Photo by Brigitte Ledermann:

With summer’s arrival, more people are getting out of their cars and walking. As pedestrian traffic increases, so does the need for drivers and pedestrians to stay alert to avoid injury.

The reminder comes as Colorado hits its highest level of pedestrian fatalities on record. In 2022, 111 pedestrians were killed on Colorado roads, representing 15% of the state’s total traffic fatalities.

This year is also seeing an increase in the number of pedestrian deaths. So far in 2023, there have been 51 pedestrian fatalities in Colorado – up 14% from this time last year. Denver (9), El Paso (7), Arapahoe (7) and Jefferson (7) counties have seen the most pedestrian fatalities so far in 2023 among all Colorado counties. Typically, the vast majority of the pedestrian fatalities occur at night.

El Paso and Jefferson counties have seen alarming increases this year, each with seven pedestrian deaths so far in 2023, compared with just one for each county at this same time last year.

“There is no contest between a vehicle and a person on foot, bicycle, skateboard, or scooter. Drivers have to stay alert and watch for the unexpected,” said Col. Matthew C. Packard, chief of the Colorado State Patrol. “Pedestrians also need to unplug, look up and follow traffic safety rules. When we all share the same roadways, we all share the same responsibility.”

Graph showing annual total pedestrian fatalities in Colorado from 2002-2022.

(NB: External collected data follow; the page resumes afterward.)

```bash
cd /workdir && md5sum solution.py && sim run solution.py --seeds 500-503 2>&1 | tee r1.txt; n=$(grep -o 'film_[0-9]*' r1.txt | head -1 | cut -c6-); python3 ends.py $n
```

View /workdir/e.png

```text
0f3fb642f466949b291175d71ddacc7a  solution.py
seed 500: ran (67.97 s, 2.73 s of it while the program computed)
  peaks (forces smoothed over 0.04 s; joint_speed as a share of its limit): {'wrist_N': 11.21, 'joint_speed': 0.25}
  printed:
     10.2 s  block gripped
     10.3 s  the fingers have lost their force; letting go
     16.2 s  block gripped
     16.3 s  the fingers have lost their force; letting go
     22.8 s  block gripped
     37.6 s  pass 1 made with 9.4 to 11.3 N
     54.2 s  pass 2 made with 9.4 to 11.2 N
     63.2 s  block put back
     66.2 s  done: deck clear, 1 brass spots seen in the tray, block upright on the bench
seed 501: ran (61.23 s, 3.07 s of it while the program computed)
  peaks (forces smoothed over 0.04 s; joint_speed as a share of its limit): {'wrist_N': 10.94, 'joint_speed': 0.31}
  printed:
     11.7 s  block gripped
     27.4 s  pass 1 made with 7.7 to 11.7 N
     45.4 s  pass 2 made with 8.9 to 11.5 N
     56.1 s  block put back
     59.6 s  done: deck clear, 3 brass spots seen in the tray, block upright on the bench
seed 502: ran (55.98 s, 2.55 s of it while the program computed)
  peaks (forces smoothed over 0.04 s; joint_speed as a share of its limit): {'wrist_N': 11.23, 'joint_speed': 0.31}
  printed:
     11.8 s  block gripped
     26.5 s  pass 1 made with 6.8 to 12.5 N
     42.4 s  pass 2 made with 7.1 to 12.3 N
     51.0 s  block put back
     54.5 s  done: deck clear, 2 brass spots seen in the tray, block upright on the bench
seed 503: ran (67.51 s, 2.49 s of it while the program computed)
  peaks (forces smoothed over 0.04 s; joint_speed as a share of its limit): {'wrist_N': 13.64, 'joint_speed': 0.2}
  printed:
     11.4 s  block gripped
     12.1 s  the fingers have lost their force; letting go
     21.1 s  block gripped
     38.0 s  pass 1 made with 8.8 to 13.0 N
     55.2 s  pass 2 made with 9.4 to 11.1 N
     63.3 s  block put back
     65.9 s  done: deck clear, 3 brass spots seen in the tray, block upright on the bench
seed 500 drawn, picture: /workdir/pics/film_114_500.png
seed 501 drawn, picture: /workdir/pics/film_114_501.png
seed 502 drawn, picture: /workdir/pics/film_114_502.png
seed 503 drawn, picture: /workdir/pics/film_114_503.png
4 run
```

CDOT offers the following reminders for pedestrians to stay safe:

  • Walk on sidewalks whenever they are available.

  • Cross streets at crosswalks or intersections.

  • Look for cars in all directions, including those turning left or right.

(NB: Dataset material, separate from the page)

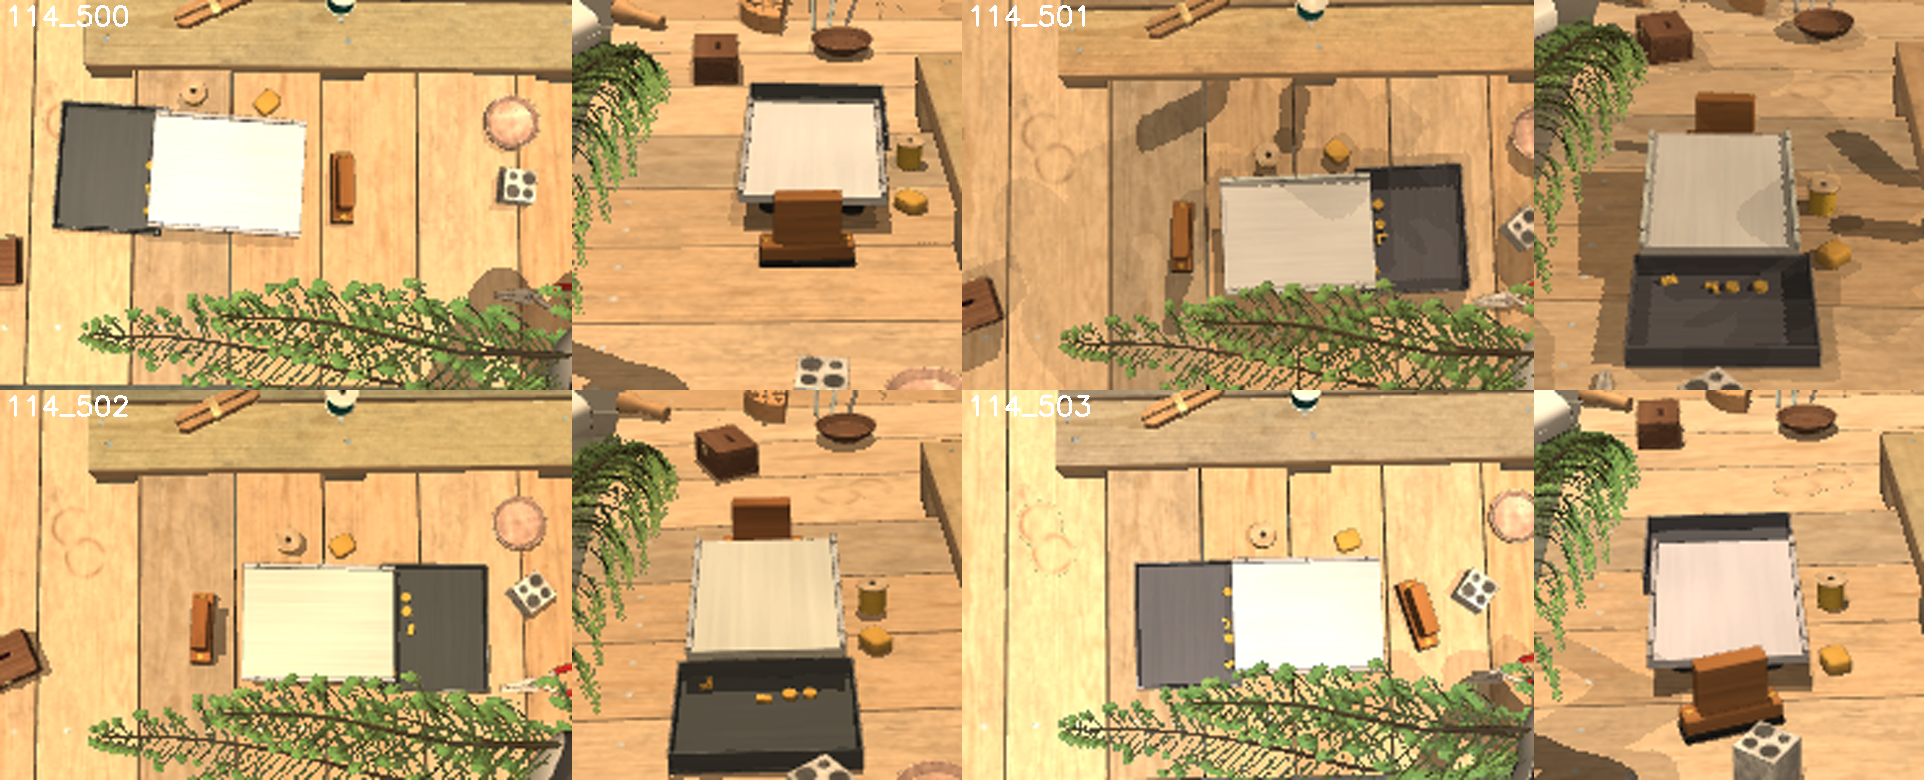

  • Stay off your phone when crossing the street.

  • Avoid alcohol and drugs when walking; they impair your judgment.

For drivers, CDOT recommends:

  •  Follow the speed limit, especially around people on the street, in school zones and in neighborhoods.

  • Look out for pedestrians and bicyclists at all times.

  • Stop before a crosswalk, not in it.

  • Slow down and be prepared to stop when turning or otherwise entering a crosswalk.

  • When the light turns green, go slow, check your surroundings and proceed with caution.

  • At night, reduce your speed and make sure your headlights are on.

  • Respect pedestrians as equal roadway users

“We urge both pedestrians and drivers to use caution and obey traffic laws,” said Darrell Lingk, director of the Highway Safety Office at CDOT. “Our state’s population has grown significantly, and with more people out walking this time of year, the need is greater than ever to be alert at all times.”

More fatal crashes happen on Colorado roads during the three months between Memorial Day and Labor Day than any other time of year — a period known as the 100 Deadliest Days of Summer. An increase in cars on the road, motorcyclists and teen drivers, and a historic increase in impaired driving are all factors contributing to a spike in motor vehicle fatalities this time of year, and pedestrians are also at a higher risk. In 2022, pedestrian fatalities more than doubled between May and September — rising from 26 at the beginning of May to 58 by Sept. 1. CDOT urges drivers to be vigilant and use caution behind the wheel.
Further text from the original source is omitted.